Duas entrevistas

Scholz, afinal, não é mais nem menos do que o confiante Schröder, do que os aliados de governo com a anterior Chancelerina alemã, de todos aqueles que entregaram a Europa à dependência do gás russo. 

Duas entrevistas muito recentes me chamaram a atenção.

Uma, a do sempre jovem Henry Kissinger.

Outra a do Chanceler Olaf Scholtz.

Diz o primeiro que a Europa não deve esmagar a Rússia e que a Ucrânia deve fazer concessões territoriais.

Sensato e coerente este senhor.

Já na questão de Timor foi claro e simples. A solução óptima seria a integração na Indonésia.

Às malvas a invasão, o morticínio, a resistência.

O mundo repousaria sobre o cemitério da liberdade.

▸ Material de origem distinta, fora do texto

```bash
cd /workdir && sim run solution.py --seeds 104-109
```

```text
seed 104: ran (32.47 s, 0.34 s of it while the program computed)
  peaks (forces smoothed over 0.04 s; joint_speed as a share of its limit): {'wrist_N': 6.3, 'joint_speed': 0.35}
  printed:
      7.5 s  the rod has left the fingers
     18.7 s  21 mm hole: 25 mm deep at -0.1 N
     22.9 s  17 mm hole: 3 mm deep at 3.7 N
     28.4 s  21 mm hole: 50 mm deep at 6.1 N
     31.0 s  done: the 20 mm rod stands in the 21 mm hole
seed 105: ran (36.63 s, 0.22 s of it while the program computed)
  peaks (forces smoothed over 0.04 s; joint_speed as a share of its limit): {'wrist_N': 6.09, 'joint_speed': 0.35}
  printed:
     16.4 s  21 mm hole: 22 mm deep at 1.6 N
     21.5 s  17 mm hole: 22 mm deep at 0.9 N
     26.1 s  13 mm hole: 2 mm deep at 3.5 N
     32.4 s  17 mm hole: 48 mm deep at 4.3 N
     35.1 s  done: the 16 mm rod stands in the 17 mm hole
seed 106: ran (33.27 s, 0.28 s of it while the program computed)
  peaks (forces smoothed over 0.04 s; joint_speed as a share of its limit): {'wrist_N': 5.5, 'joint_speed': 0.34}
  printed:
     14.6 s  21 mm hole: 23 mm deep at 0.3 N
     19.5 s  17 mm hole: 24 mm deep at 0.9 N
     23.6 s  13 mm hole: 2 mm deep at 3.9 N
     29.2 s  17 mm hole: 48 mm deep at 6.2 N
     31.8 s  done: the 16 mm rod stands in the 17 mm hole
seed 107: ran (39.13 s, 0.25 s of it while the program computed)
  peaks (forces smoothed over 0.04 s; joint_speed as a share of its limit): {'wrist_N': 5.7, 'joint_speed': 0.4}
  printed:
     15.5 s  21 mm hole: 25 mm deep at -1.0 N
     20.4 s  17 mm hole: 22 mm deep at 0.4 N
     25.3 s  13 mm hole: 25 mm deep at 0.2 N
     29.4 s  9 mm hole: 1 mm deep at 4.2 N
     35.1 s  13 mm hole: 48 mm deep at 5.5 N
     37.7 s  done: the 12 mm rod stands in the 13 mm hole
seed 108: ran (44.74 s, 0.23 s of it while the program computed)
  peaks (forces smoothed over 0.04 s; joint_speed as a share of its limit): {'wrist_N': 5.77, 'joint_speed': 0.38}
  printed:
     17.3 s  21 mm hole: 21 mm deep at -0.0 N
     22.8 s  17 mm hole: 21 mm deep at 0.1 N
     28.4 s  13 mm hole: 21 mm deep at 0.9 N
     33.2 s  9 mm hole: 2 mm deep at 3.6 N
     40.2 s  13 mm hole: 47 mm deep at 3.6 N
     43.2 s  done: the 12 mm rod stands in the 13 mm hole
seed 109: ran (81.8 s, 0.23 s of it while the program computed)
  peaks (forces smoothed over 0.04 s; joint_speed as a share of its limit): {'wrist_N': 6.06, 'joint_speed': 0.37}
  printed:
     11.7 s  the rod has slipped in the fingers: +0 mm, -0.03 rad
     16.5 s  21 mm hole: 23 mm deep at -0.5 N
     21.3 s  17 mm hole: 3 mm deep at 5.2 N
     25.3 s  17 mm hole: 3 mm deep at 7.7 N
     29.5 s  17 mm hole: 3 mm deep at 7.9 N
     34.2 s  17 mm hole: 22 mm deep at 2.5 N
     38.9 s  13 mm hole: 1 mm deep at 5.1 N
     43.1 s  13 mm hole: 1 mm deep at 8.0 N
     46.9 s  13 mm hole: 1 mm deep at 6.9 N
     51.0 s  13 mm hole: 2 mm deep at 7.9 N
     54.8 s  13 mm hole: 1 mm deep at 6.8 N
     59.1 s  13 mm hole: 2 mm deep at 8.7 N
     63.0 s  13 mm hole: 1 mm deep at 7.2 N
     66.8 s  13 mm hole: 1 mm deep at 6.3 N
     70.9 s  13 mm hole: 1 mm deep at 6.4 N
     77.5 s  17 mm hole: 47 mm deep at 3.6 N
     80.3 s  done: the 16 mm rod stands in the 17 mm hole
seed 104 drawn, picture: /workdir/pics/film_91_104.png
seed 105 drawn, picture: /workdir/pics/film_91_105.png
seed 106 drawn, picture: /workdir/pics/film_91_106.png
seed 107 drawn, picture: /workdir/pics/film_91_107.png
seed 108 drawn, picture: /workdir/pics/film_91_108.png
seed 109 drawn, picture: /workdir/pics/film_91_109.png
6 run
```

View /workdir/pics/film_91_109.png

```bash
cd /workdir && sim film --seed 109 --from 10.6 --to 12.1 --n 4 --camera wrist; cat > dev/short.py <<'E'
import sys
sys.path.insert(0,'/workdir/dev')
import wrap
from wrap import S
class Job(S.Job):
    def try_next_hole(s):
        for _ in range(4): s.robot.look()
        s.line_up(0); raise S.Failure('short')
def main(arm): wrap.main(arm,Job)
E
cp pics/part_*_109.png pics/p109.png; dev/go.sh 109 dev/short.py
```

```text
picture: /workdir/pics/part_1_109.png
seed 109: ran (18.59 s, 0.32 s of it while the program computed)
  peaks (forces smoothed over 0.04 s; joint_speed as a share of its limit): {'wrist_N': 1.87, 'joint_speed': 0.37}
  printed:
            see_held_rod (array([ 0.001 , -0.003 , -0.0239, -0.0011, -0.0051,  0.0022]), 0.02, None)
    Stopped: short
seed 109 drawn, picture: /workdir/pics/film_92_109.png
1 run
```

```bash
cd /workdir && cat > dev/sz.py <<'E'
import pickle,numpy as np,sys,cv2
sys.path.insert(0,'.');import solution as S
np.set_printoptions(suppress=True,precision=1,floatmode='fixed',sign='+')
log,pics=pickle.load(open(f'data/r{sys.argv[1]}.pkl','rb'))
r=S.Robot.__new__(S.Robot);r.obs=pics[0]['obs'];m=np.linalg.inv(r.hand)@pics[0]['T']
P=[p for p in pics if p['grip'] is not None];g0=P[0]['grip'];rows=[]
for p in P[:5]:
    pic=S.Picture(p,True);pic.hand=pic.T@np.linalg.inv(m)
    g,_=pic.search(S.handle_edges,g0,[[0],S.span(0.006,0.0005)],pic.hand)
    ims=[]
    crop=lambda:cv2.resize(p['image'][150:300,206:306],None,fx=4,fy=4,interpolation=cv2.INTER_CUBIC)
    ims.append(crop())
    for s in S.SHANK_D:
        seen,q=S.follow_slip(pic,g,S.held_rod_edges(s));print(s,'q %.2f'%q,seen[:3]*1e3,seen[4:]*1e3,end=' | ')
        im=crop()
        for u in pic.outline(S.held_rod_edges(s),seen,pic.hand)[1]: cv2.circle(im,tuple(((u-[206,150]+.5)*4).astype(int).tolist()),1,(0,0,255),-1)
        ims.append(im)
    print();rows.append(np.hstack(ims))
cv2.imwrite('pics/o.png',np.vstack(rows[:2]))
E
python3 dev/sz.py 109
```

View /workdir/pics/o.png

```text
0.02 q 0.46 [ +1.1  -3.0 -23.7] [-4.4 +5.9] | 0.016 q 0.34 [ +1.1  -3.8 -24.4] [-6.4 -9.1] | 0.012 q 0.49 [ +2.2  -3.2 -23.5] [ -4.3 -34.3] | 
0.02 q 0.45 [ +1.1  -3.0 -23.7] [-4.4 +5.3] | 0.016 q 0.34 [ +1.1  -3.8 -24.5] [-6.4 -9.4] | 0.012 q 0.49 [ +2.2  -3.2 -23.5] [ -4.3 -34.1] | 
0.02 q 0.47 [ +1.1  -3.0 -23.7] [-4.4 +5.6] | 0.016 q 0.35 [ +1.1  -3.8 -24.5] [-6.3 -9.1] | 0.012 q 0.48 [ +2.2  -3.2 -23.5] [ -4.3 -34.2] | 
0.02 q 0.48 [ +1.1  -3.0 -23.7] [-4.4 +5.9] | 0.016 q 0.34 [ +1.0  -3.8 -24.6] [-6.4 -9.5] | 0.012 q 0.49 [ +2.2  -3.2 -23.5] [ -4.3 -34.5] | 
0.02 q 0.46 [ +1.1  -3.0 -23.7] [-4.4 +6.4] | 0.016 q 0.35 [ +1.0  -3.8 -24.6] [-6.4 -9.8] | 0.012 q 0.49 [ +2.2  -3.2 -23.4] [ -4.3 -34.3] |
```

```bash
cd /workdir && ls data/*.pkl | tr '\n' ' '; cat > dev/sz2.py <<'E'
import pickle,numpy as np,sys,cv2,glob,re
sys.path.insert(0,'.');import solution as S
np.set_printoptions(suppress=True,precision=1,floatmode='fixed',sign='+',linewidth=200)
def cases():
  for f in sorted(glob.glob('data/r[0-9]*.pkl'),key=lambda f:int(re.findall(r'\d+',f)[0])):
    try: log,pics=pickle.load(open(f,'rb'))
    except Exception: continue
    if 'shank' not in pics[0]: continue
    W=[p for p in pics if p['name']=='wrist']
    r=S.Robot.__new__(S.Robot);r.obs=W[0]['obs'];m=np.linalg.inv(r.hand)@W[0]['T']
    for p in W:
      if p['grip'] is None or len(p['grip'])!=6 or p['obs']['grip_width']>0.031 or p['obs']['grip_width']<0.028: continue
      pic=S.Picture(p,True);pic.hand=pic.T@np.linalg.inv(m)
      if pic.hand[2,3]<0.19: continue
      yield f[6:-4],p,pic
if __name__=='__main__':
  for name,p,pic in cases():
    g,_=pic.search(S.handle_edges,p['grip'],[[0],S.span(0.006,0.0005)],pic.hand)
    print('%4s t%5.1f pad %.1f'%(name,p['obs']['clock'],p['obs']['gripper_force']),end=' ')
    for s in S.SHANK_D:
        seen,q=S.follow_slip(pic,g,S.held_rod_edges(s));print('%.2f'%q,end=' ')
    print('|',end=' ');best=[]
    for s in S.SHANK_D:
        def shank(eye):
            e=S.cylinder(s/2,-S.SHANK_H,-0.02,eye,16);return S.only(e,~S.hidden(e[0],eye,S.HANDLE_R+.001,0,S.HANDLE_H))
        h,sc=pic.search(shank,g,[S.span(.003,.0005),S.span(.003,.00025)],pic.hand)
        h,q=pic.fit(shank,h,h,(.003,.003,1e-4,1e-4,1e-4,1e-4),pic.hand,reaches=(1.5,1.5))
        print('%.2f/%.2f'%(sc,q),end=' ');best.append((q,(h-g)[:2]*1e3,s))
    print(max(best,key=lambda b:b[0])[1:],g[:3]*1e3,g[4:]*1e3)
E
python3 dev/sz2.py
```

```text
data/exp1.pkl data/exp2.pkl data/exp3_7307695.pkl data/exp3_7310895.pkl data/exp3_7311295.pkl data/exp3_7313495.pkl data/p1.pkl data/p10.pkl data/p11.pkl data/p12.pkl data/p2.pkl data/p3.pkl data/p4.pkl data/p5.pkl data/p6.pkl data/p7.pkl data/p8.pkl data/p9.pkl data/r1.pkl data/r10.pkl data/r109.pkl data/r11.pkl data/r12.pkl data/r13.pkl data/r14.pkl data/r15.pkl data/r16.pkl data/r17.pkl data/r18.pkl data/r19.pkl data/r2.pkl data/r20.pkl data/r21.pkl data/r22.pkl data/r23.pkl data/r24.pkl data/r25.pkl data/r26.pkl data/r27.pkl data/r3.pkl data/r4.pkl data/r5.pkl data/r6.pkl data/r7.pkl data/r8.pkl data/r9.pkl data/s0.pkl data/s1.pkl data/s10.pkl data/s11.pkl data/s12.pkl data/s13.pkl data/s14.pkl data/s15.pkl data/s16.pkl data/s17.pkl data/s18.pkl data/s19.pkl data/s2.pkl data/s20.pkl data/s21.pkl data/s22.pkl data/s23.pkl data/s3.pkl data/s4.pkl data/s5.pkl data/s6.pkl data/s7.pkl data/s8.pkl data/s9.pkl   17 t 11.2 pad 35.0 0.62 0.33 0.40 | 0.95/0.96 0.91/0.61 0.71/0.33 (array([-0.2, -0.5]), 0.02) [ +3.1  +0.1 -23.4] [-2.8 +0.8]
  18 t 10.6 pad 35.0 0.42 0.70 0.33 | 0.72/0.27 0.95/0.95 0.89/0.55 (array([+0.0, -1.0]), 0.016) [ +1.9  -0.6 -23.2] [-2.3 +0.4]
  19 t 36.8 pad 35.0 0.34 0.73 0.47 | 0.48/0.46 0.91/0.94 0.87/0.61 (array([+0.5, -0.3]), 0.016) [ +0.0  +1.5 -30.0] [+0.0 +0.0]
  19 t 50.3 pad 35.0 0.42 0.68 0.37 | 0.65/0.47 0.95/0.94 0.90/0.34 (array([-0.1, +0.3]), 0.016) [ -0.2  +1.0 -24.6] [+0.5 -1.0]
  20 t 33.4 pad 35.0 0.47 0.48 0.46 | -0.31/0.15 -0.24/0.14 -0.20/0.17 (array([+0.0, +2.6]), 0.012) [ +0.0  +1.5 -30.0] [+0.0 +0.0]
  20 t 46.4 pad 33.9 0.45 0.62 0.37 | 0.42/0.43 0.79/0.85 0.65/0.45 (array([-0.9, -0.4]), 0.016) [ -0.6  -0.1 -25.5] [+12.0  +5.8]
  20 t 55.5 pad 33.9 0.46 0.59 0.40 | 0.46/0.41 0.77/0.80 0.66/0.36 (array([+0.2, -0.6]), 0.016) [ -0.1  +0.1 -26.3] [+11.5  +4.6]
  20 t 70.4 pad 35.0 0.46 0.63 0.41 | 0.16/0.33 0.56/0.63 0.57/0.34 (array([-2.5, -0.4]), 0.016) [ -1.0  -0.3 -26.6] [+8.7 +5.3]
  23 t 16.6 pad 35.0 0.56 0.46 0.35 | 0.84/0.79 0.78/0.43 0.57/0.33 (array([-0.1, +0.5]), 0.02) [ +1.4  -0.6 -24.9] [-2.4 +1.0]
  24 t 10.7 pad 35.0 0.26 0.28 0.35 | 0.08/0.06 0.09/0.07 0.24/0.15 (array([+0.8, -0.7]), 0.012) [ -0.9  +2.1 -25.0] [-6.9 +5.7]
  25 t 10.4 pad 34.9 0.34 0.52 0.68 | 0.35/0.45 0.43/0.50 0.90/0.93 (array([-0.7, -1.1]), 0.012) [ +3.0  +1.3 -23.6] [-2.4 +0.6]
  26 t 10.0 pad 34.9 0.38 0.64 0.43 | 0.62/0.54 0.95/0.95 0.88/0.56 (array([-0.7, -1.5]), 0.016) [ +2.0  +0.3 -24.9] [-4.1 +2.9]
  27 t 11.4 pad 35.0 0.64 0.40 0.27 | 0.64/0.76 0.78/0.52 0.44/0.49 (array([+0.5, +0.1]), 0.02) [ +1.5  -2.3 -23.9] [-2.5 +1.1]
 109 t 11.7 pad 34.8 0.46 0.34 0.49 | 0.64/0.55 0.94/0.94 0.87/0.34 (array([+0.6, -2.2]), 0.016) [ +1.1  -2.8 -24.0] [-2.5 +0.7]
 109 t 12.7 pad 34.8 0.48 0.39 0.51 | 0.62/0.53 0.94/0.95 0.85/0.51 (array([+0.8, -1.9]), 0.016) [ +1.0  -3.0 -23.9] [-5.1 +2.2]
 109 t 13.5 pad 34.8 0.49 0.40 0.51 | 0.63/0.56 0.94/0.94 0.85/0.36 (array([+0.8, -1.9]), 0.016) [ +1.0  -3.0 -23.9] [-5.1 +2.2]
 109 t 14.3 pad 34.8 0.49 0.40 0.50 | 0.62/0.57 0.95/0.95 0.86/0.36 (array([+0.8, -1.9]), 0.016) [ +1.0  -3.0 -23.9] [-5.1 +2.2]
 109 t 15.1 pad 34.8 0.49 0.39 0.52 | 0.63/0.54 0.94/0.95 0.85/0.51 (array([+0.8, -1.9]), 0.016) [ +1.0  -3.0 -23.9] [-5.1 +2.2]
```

«Better red than dead» era a palavra de ordem contra a intervenção no Vietname.

Aqui seria ligeiramente diferente. A Indonésia era a campeã do anticomunismo e temia-se a influência daquela ideologia no suporte à pretendida independência.

Seguiu-se um tempo de violência convenientemente ignorada.

Até que, muitos anos e mortes depois, a verdade se impôs e os Estados Unidos se demarcaram da doutrina Kissinger.

Até que um novo país sofrido nasceu e o invasor saiu.

O que ele diz hoje é algo de meridiana clareza. 

A Rússia quis a Crimeia, muito bem, já foi.

A Rússia quis Donetsk e Lugansk, muito bem, já estávamos habituados.

A Rússia quer o Donbass, que diabo, é só mais um bocadinho.

Portanto, Kissinger não percebe a exigência e detesta o incómodo.

E, sempre que o problema se colocar, a solução será a mesma. 

A Rússia não ficará sozinha. O mundo todo a ampara e acompanha.

A Rússia não será esmagada, esmaga.

Basta dizer ao ouvido, aos espoliados, que para sossego geral se devem calar.

De outro modo, a perturbação da economia mundial, o desequilíbrio geoestratégico, a fome, a crise energética terá neles origem.

É certo que não invadiram, não destruíram, mas defenderam-se.

Aqui reside a sua culpa.

A nomenclatura do Kremlin agradece. Aquele senhor Medvedev que de vez em quando substituía Putin como

Presidente até este assegurar o poder eterno, por revisão constitucional, irá citá-lo.

Estamos conversados.

Mas eis que, minutos depois, uma outra entrevista mas captou a atenção.

Scholz esclarece que não será tão estúpido como o Kaiser que foi arrastado para a guerra.

E diz mais.

No extremo da prudência acrescenta que irá, calmamente, esperar pelo momento em que Putin declare ter atingido os seus objetivos.

Nessa altura haverá condições para a paz.

O deserto das cidades destruídas da Ucrânia, a imensidão do território ocupado, a acumulação das valas comuns, a tragédia dos deslocados em fuga, constituirão o cenário do fim da guerra.

Scholz, afinal, não é mais nem menos do que o confiante Schröder, do que os aliados de governo com a anterior Chancelerina alemã, de todos aqueles que entregaram a Europa à dependência do gás russo. 

É paciente, Scholtz..

Talvez possa acontecer mais depressa se os ucranianos não forem apoiados, se não puderem anular a frota russa, se não conseguirem responder ao ataque destruidor.

Eu sei que todos nós sofremos com esta situação, com a perda de rendimentos, com o aumento dos preços, com a alta das taxas de juro, com a escassez de bens.

Eu sei que a Alemanha tem sido muito boa para a Europa e que nunca esqueceremos estes anos faustos.

Eu sei que lhe custam os sacrifícios que está em vias de fazer.

A nós também. 

Esperamos muito dela.

Um golpe de génio que consiga salvar um país, libertar um povo e terminar com a guerra.

Um pouco mais de coragem, talvez.

E a recordação da alegria imensa da reunificação alemã e de quanto contribuímos para ela.